На «горизонтальном срезе» подобный отбор «репрезентирует» принятый в настоящей книге подход к соцреализму как к важнейшему для понимания сталинизма политико–эстетическому проекту, выходящему в своих функциях далеко за пределы института, традиционно рассматриваемого всецело в сфере «искусства». На «вертикальном срезе» – то, что соцреализм понимается отнюдь не просто как «плохое искусство», но как не знавшее себе равных символическое производство, в которое были вовлечены отнюдь не только серые «авторы–функционеры», но и крупнейшие художники советской эпохи.
Одной из отличительных особенностей соцреализма является зыбкость его границ: соцреалистический артефакт всегда находится в подвижной зоне пересечения эстетических интенций и политической ангажированности, художественного функционирования (поскольку он определенно располагается в сфере «художественного производства») и пропаганды. Традиционный ответ на вопрос о том, имеем ли мы дело с эстетическим или политическим феноменом, находимся ли мы внутри или вовне «художественной реальности», звучит так: у соцреализма нет особой по отношению к идеологии и политике сферы; он весь – политика (пропаганда, идеология). Однако, в соответствии с этой логикой, можно утверждать, что и у политики (пропаганды, идеологии) нет особой, отличной от соцреализма сферы, что означает: широчайшая область политико–идеологического творчества оказывается даже не сопредельной, но собственно внутренней сферой соцреалистического производства и потребления .
Вот почему, рассматривая в первой части книги «производительные силы», мы будем двигаться к собственно «эстетическим» феноменам (литературе, кино) от «внеэстетических» (хотя, повторим, в тотально эстетизированном советском мире границы между этими сферами стерты, это не более чем жанровые границы). Нам предстоит рассмотреть эволюцию радикальных идей «покорения природы» от революционной публицистики Горького к паранаучным фантазиям Ольги Лепешинской и Трофима Лысенко. Затем (переходя от паранауки к паралитературе) мы проследим за переходом от идей «покорения» и «переделки» природы к дискурсу «перековки человеческого материала», где мы услышим как голос воспитуемых (в «Истории строительства Беломорско–Балтийского канала» (далее «ББК»), включая и голос самих перестраивающихся писателей), так и голос воспитателей (в педагогическом творчестве Макаренко).

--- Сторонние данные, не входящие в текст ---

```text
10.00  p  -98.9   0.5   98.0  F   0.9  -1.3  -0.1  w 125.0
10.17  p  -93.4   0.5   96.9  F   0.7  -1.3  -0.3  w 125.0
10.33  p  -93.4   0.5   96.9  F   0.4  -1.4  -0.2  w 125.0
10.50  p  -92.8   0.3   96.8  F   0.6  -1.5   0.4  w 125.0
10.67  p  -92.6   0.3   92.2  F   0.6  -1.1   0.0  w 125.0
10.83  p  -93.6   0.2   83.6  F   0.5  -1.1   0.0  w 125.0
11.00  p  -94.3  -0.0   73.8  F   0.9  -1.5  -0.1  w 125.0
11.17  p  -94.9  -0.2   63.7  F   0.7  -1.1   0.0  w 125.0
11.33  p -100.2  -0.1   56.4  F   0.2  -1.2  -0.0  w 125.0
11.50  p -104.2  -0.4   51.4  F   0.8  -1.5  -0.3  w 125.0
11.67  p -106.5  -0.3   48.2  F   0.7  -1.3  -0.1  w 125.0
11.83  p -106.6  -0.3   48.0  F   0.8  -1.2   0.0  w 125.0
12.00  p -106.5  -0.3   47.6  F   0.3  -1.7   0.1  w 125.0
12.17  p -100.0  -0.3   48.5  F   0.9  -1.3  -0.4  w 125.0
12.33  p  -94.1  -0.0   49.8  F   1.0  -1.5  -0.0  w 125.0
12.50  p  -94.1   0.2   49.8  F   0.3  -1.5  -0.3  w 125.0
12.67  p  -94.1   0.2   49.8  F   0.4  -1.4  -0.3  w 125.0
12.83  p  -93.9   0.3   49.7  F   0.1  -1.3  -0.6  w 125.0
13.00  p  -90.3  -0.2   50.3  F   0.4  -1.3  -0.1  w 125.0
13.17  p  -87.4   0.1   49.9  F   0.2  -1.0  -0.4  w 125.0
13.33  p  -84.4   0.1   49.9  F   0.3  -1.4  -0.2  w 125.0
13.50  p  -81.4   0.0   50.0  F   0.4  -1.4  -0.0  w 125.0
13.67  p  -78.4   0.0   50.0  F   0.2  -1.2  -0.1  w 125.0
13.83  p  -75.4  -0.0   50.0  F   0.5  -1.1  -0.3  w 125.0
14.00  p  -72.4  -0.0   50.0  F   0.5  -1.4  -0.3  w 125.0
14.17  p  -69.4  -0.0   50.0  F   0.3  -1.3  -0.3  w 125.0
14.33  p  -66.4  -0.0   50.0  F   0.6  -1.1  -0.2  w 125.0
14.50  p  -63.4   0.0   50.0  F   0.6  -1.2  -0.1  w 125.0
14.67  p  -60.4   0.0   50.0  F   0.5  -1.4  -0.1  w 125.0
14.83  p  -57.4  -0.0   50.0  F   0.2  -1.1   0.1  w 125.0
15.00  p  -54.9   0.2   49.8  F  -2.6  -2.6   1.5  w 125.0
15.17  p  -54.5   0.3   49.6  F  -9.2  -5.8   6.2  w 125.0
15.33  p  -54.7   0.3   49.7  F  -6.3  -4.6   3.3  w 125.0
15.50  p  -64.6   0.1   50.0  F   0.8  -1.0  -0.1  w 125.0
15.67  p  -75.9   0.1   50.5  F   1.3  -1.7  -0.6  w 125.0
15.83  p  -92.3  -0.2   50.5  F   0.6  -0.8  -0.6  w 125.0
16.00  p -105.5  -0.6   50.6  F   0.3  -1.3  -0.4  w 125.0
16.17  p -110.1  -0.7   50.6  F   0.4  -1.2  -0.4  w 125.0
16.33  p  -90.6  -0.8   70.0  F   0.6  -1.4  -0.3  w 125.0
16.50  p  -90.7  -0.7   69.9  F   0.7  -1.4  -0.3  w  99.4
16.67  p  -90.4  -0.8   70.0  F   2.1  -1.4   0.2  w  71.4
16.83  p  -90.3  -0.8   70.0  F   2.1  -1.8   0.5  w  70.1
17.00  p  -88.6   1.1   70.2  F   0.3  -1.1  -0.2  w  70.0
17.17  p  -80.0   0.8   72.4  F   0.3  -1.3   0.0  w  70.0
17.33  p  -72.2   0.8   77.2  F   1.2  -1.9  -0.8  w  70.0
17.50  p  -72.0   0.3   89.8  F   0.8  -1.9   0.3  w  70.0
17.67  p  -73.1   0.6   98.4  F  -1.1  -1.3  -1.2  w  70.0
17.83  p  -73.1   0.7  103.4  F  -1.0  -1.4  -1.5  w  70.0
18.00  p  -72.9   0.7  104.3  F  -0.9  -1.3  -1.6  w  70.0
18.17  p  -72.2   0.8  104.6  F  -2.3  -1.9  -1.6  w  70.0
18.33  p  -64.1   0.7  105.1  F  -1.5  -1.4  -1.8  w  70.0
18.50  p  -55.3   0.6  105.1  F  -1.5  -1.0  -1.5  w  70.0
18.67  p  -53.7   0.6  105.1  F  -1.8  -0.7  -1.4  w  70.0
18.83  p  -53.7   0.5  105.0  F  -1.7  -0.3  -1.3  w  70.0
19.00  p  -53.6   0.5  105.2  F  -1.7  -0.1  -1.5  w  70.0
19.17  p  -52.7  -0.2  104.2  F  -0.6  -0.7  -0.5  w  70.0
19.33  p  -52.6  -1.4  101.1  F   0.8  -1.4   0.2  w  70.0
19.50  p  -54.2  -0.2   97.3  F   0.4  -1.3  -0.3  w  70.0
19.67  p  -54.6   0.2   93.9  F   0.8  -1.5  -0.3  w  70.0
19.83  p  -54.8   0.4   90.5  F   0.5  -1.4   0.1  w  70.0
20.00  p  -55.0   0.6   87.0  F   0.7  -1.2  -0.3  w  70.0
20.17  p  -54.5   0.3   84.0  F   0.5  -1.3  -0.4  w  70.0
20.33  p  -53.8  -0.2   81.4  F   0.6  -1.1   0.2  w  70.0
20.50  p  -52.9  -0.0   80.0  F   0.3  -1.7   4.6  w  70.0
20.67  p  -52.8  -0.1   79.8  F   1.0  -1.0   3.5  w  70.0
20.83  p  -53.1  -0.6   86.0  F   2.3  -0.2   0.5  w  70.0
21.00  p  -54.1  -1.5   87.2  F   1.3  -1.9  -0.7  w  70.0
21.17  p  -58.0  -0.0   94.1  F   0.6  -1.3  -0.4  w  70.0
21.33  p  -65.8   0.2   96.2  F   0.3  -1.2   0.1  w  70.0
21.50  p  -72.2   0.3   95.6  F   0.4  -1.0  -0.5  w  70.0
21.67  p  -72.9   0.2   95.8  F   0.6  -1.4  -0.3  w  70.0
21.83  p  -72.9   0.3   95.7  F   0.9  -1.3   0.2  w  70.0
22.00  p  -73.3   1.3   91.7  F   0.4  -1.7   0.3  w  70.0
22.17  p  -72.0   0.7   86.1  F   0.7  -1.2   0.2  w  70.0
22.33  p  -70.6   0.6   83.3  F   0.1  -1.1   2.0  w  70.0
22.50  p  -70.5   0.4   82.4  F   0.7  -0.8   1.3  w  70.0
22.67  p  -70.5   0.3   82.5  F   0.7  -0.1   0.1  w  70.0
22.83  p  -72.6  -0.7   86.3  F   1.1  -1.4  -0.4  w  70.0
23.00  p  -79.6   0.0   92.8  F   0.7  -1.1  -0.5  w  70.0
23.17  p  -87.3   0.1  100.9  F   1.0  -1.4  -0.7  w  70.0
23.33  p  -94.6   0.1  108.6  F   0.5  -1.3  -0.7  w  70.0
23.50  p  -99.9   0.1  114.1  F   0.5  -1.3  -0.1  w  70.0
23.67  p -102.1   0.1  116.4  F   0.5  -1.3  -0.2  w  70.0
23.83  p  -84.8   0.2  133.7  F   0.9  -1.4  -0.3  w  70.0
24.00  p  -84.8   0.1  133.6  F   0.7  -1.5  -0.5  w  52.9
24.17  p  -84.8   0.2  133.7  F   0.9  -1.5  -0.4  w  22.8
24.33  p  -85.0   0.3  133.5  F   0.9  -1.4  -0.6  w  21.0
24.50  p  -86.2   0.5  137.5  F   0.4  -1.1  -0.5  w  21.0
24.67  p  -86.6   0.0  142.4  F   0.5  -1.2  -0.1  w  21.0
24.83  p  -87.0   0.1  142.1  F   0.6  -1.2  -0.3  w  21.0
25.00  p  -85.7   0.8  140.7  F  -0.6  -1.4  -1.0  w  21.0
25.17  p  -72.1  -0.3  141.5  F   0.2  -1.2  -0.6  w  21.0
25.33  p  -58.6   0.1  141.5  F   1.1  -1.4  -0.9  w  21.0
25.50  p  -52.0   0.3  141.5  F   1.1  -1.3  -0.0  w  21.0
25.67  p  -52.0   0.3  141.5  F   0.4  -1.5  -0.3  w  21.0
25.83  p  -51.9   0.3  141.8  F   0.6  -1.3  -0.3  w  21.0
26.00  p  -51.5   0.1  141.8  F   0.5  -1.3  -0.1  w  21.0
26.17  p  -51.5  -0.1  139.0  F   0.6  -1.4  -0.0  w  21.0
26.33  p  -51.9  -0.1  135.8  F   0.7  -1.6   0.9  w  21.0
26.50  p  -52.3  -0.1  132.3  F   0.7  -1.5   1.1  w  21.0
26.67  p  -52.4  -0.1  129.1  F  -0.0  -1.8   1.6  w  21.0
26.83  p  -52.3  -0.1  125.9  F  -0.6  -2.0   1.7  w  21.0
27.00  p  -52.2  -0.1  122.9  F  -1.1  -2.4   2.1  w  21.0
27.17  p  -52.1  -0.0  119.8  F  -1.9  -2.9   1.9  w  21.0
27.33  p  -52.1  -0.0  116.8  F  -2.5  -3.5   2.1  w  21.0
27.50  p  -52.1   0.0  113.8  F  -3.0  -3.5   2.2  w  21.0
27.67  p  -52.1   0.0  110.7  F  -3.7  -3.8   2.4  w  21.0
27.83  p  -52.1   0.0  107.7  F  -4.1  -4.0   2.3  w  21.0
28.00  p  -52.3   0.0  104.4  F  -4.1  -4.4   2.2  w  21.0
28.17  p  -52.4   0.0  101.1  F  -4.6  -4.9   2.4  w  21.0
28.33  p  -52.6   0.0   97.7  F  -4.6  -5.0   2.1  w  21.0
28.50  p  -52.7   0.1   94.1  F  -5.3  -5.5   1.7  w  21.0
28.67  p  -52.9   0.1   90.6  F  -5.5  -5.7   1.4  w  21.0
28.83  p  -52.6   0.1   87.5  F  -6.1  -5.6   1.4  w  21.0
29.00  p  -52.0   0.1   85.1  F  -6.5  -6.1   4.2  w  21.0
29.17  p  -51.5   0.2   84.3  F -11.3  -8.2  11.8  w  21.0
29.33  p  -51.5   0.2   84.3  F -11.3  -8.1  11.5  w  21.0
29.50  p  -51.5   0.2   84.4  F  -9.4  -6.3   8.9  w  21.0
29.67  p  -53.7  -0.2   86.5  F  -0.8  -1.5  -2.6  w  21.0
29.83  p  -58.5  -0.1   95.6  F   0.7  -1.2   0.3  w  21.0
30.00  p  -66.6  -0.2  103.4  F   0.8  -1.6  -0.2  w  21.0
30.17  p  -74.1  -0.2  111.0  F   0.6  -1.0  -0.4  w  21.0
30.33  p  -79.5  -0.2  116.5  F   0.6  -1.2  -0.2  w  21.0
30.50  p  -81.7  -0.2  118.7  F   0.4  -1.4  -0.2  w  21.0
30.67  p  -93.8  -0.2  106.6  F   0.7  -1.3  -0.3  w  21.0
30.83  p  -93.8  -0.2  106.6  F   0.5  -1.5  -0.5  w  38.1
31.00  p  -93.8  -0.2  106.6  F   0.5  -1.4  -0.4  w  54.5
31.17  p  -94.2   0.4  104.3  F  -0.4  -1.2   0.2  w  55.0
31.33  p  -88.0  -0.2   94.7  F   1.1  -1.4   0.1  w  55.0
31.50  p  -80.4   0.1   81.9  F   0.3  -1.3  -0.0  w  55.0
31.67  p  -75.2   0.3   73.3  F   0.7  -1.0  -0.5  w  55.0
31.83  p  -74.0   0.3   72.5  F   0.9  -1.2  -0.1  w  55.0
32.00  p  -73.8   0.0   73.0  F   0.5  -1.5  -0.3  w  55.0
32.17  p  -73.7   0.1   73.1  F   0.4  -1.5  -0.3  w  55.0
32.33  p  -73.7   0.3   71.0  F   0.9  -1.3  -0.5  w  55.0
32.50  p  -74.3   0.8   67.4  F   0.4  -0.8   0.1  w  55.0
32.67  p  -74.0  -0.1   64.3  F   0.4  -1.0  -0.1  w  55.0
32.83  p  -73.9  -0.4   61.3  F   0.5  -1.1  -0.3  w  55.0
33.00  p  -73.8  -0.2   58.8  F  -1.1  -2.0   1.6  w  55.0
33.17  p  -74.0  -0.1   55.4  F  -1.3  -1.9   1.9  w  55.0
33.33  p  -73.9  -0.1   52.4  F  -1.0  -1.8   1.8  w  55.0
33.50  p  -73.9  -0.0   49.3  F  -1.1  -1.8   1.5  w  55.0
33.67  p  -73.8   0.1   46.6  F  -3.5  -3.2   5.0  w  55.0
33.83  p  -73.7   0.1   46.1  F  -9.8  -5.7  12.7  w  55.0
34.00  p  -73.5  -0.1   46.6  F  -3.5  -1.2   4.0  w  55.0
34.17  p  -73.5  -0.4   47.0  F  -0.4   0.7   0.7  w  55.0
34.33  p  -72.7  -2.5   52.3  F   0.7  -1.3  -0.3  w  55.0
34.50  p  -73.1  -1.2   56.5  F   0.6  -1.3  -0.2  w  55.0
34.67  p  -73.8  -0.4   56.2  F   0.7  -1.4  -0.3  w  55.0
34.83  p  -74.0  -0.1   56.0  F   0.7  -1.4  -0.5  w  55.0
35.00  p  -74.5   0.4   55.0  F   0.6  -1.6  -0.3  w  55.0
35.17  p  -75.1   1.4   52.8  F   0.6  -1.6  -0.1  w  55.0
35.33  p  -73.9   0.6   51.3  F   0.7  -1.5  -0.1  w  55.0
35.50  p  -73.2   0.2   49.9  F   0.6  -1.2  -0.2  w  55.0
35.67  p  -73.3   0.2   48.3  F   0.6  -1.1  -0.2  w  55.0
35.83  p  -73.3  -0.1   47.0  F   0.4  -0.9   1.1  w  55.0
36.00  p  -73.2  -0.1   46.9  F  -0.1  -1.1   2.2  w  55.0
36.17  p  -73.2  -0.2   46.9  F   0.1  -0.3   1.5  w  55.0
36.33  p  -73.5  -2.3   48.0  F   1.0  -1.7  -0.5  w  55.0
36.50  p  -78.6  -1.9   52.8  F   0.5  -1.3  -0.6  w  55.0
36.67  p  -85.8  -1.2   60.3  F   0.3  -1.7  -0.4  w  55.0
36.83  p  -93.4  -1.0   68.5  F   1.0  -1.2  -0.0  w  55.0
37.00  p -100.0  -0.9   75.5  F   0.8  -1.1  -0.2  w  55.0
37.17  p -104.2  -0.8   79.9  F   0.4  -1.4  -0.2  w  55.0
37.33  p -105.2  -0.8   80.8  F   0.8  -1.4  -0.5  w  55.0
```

Некоторые из этих тем в разной мере поднимались исследователями, но прежде всего как категории социально–политической истории. Между тем, не видя их дискурсивного и репрезентативного измерения, невозможно понять ни реального содержания этих практик, ни их глубинных социальных функций. Несомненно, например, что за революционными метафорами «покорения» и «преобразования природы» (создания «второй природы») стояла (в переводе на язык политико–идеологических реалий) попытка рационализации насилия. Затем, в дискурсе педагогическом, насилие трансформировалось в «(пере)воспитание» и, таким образом, было практически полностью выведено из сферы социального дискурса. В пределе террор атрибутируется врагу, а на поверхности оказывается преобразующийся соцреалистический герой.
Можно проследить за процессом формирования и переходности центральных дискурсивных практик в советской культуре: в спорах о «покорении природы» и вырабатываемом в них дискурсе метафорического насилия происходит «открытие приема»; затем, в дискурсе педагогического насилия, где мы имеем дело с «перековкой», происходит «обнажение приема»; наконец, в практиках скрытого насилия, связанных с рутинизацией террора, где устанавливается «магический дискурс» преображения соцреалистического героя, перед нами «сокрытие приема». На каждом этапе, в каждом случае мы имеем дело с особыми дискурсивными практиками, обслуживающими процессы формирования и дисциплинизации «производительных сил». Функционально эти практики взаимосвязаны и в своей совокупности образуют ту самую дискурсивную сеть, в которой оказывается «человек эпохи Москвошвея». Но формировались они в разное время по–разному. Так, эпоха первой пятилетки и культурной революции наследовала еще дореволюционным идеям «покорения природы» и пафосу «переделки преступников через труд». Но уже во второй половине 30–х годов труд объявляется не столько рецептом для «перековки», сколько самоценным «делом чести, делом славы, делом доблести и геройства». Из общественного дискурса (из печати, литературы, кино) исчезают преступники, и «перековка» становится атрибутом не столько заключенных, сколько соцреалистических героев, сместившись из политического дискурса в художественный. На задний план отходит даже тема покорения природы (она сама становится фоном для преображения соцреалистического героя). На передний план выдвигается пафос созданного. Соответственно дискурс насилия замещается (как раз в годы Большого террора) магическим дискурсом преображения героя. Именно здесь, как представляется, следует искать истоки героического культа второй половины 30–х годов.